Taman Ujung, Sebuah Istana Air Bagi Raja
Taman Ujung adalah sebuah situs warisan dari kerajaan Karangasem, yang baru saja dipugar oleh pemerintah, bersama dengan berhektar-hektar taman dan dua buah kolam besar disekitarnya.
Taman Soekasada Ujung, juga dikenal sebagai Istana Air Ujung
atau Taman Ujung, berada di wilayah paling timur Kabupaten Karangasem,
di Desa Tumbu, yang berjarak sekitar dua setengah jam dari Kuta.
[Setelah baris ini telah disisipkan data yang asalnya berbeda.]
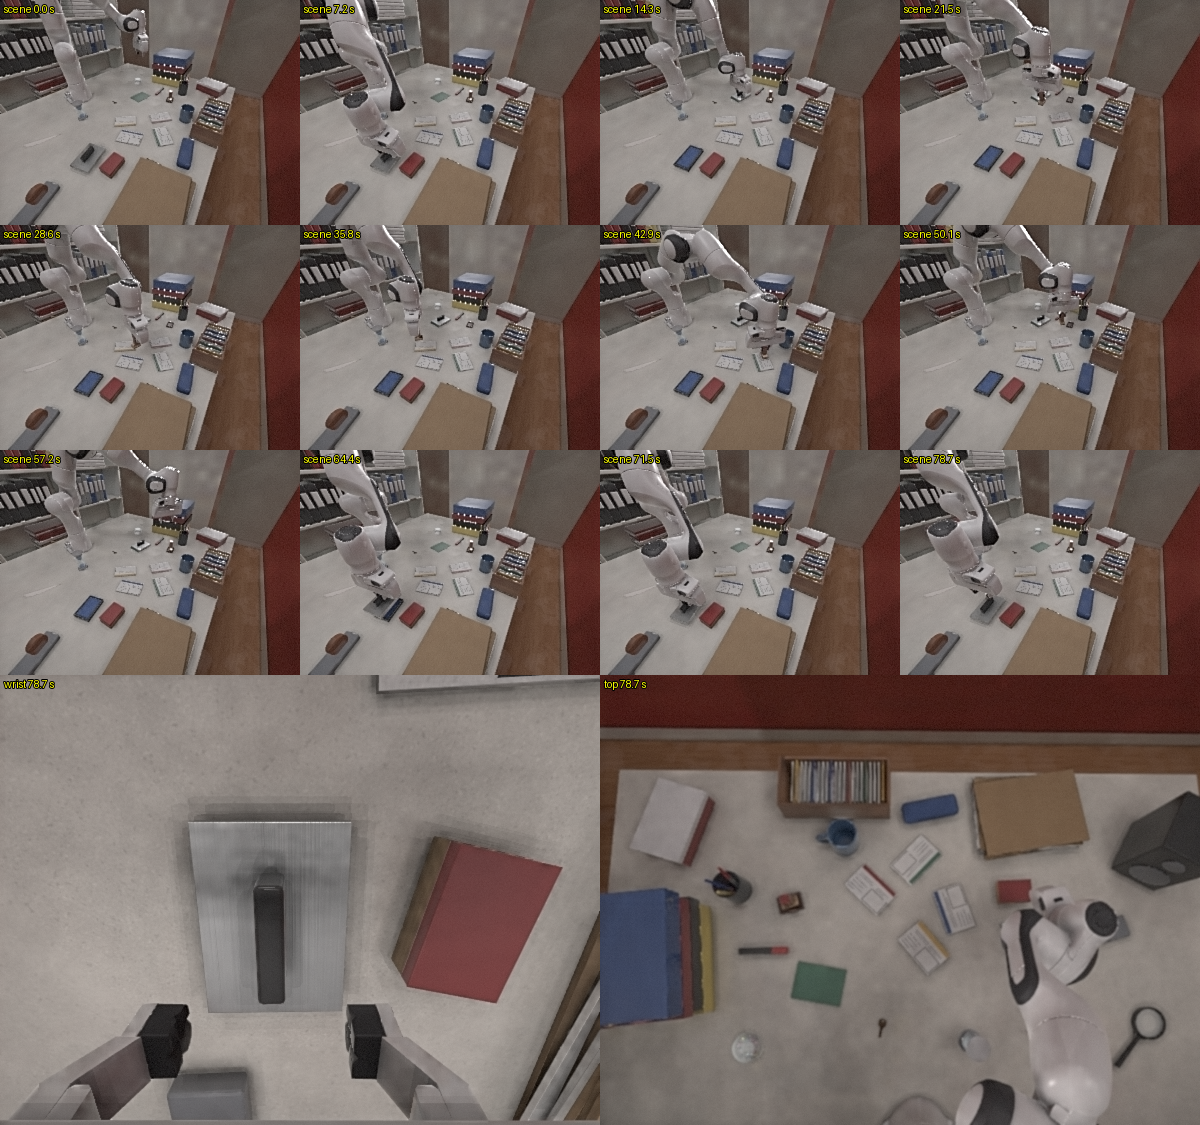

Istana
ini dibangun pada tahun 1919 oleh Raja Karangasem terakhir, I Gusti
Bagus Jelantik, yang memerintah di Karangasem antara 1909 dan 1945.
Letusan Gunung Agung pada tahun 1963 menghancurkan istana air dan
semakin rusak akibat gempa bumi besar tahun 1979. Namun pemerintah telah
melakukan pemugaran terhadap tempat ini.
Sebuah istana air yang dibangun bagi raja untuk menyambut para
tamu penting dan raja-raja dari kerajaan lainnya, juga sebagai tempat
rekreasi bagi raja dan keluarga kerajaan. Pada masa itu taman-taman luas
bergema dengan tawa dari istri raja dan anak-anak saat mereka
bersantai, seraya mencelupkan kaki mereka di kolam. Sekarang daerah ini
sepi dan diisi dengan kekosongan. Beberapa wisatawan lokal dan asing
sibuk mengabadikan keindahan yang tersisa untuk difoto dan menikmati
suasana yang tenang disini.
Sebuah jembatan beton yang panjang menghubungkan area parkir
dan area istana. Di ujung jembatan terdapat taman yang luas. Pada sisi
utara terdapat sebuah bangunan persegi kecil putih di tengah kolam utama
yang dihubungkan dengan dua jembatan di sisi kiri dan kanan. Bangunan
ini sebelumnya berfungsi sebagai kamar tidur raja, ruang pertemuan,
ruang keluarga, dan lainnya. Di sini anda dapat melihat foto-foto lama
Taman Ujung dan juga beberapa foto keluarga kerajaan.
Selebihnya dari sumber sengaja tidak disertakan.